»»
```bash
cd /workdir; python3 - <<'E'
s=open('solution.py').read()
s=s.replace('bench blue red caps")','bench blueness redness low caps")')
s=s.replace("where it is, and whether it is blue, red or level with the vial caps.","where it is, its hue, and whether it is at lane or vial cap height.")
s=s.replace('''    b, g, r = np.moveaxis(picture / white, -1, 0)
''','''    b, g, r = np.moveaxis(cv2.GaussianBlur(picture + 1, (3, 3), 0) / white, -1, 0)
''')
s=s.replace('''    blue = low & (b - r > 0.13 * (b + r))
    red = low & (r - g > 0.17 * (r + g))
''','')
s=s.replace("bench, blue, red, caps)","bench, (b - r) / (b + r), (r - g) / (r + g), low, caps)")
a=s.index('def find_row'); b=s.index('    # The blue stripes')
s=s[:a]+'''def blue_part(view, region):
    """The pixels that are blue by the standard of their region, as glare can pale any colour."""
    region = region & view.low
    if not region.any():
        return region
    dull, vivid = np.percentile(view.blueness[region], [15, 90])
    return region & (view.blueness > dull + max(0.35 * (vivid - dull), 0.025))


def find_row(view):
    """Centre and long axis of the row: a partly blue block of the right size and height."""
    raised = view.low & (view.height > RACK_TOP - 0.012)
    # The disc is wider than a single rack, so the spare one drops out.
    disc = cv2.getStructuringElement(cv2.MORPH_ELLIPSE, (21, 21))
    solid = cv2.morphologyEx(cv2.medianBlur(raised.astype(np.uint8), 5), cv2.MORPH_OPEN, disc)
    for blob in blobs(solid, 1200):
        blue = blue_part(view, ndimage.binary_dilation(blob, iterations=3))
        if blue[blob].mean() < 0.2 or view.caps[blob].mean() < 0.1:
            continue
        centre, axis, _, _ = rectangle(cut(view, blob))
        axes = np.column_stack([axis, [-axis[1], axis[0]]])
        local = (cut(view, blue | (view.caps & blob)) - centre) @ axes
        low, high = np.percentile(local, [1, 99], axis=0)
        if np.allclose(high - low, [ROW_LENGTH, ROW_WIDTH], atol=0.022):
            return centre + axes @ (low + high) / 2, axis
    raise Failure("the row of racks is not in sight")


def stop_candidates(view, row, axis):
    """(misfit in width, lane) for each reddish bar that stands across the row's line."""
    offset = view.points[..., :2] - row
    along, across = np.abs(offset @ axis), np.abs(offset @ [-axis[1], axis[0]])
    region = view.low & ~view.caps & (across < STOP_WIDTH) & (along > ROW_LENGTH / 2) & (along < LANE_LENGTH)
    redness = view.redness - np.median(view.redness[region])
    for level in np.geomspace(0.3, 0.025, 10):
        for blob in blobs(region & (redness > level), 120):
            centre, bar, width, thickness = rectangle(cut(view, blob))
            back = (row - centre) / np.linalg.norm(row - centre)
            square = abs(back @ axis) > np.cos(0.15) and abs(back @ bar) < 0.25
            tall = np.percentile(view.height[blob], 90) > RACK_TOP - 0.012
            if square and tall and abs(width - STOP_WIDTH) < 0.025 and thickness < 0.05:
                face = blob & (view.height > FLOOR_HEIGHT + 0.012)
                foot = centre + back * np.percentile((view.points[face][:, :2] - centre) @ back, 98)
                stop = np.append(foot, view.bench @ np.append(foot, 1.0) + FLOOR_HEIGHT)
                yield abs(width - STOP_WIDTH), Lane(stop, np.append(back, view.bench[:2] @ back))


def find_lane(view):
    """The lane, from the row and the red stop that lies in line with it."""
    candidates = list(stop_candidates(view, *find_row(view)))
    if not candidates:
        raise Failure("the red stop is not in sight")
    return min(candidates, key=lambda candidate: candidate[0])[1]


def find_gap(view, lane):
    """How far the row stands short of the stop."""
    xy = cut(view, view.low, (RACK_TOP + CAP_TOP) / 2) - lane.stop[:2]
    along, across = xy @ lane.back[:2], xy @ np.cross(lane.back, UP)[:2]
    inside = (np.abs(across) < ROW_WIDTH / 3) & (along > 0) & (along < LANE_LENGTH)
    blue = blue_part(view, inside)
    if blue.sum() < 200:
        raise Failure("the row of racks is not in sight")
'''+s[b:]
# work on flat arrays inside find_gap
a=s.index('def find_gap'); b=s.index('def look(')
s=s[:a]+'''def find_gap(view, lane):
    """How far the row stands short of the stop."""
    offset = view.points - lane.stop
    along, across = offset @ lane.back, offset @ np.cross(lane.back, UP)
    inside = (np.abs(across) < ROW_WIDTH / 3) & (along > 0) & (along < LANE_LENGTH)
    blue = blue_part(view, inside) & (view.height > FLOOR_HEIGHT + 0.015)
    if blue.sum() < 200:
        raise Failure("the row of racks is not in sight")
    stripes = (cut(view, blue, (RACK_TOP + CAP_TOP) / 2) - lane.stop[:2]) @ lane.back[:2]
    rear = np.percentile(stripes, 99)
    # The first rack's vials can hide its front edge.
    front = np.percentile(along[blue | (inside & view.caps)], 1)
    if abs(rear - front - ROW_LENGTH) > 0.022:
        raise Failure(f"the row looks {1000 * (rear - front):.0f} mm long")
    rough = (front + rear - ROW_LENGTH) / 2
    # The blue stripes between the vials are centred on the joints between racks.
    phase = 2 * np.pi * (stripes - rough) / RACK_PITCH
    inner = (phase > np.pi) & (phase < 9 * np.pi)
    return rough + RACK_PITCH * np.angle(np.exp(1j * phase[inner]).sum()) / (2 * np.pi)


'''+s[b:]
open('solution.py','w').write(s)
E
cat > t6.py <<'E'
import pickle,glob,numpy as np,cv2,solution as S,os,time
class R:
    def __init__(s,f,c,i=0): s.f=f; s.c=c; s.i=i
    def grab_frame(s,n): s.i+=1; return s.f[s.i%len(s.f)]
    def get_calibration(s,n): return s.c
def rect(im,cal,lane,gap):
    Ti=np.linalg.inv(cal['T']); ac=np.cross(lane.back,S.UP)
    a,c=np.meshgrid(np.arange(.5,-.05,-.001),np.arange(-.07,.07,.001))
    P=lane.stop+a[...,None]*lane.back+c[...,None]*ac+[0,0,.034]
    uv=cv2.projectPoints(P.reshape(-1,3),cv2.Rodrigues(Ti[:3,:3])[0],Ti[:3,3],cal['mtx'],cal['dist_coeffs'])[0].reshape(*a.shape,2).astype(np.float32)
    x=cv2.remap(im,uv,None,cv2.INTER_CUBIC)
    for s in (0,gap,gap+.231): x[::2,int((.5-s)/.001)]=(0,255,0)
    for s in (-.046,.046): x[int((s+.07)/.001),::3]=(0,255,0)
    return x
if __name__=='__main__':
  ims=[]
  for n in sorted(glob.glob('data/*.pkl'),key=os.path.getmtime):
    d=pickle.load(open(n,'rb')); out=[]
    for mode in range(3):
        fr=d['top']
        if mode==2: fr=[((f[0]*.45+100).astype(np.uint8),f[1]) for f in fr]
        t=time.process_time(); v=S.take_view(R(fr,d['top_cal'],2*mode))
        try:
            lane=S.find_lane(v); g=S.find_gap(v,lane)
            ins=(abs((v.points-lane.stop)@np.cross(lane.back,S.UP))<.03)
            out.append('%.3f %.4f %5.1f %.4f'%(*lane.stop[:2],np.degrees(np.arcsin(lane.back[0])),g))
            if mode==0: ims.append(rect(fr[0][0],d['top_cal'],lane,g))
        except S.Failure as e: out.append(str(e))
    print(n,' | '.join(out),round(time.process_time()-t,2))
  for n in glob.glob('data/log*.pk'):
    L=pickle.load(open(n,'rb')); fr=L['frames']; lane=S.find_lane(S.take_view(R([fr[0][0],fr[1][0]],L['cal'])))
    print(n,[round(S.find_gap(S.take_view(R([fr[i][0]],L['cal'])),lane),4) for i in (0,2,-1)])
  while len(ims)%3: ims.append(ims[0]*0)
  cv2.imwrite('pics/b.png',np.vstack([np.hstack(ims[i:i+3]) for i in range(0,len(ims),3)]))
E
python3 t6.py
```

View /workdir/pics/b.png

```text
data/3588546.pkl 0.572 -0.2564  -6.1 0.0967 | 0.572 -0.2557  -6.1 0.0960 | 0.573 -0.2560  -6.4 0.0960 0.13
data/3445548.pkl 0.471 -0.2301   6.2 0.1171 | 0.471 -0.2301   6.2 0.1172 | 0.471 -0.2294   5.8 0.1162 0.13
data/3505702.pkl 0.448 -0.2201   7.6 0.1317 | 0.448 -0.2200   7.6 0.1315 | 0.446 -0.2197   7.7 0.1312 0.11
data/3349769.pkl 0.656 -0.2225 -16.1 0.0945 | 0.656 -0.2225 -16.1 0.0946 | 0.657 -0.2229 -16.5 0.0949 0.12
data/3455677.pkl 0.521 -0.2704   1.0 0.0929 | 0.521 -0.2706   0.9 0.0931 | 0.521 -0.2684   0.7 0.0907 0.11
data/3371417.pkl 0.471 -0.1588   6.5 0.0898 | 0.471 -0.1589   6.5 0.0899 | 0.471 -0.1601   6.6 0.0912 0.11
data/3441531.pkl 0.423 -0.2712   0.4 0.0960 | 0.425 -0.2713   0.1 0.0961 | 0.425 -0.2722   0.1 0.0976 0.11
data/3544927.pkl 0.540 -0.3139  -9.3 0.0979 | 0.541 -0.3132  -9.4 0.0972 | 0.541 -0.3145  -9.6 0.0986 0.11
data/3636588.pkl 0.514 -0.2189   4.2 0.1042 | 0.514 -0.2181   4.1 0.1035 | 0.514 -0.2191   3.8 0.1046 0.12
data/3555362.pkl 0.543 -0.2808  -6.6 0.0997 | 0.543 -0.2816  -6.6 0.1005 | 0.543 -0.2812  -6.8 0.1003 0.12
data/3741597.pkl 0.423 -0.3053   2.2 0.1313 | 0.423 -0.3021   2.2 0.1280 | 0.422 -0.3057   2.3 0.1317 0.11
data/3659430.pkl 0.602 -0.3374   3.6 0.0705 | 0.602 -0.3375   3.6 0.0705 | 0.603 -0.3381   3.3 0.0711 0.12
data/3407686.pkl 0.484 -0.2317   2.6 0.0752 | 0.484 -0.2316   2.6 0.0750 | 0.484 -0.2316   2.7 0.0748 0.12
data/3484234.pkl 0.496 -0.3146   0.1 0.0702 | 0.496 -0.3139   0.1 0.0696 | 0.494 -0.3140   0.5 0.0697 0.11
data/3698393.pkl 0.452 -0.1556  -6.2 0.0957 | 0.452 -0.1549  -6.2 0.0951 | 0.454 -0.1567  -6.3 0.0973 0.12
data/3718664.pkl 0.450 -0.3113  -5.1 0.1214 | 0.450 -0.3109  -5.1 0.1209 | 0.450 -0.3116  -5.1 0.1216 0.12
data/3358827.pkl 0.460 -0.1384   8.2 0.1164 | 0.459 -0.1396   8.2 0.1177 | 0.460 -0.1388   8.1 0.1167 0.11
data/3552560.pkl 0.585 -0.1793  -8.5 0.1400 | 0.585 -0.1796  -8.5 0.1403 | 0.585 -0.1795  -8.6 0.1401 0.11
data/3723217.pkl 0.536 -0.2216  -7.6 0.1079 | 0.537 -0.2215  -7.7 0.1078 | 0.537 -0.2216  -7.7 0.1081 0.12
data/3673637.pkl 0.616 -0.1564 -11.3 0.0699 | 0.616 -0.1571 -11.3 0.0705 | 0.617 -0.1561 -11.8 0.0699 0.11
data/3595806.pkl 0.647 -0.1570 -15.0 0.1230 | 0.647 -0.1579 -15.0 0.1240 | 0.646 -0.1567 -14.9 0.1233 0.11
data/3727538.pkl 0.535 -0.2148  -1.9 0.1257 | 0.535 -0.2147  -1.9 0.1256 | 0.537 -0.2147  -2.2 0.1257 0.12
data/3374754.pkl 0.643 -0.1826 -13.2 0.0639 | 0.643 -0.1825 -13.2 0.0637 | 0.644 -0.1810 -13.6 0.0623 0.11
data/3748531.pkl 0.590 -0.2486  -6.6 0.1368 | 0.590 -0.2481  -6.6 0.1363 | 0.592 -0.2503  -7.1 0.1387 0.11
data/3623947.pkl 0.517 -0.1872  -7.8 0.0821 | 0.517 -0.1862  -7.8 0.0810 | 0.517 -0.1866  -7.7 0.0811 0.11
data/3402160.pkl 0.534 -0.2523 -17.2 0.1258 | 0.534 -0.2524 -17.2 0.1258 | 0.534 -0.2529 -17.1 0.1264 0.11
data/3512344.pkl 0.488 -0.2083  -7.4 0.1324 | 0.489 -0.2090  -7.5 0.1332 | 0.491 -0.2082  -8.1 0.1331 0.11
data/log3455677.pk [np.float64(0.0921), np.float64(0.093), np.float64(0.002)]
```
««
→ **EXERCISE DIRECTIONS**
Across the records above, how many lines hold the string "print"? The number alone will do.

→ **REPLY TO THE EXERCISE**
2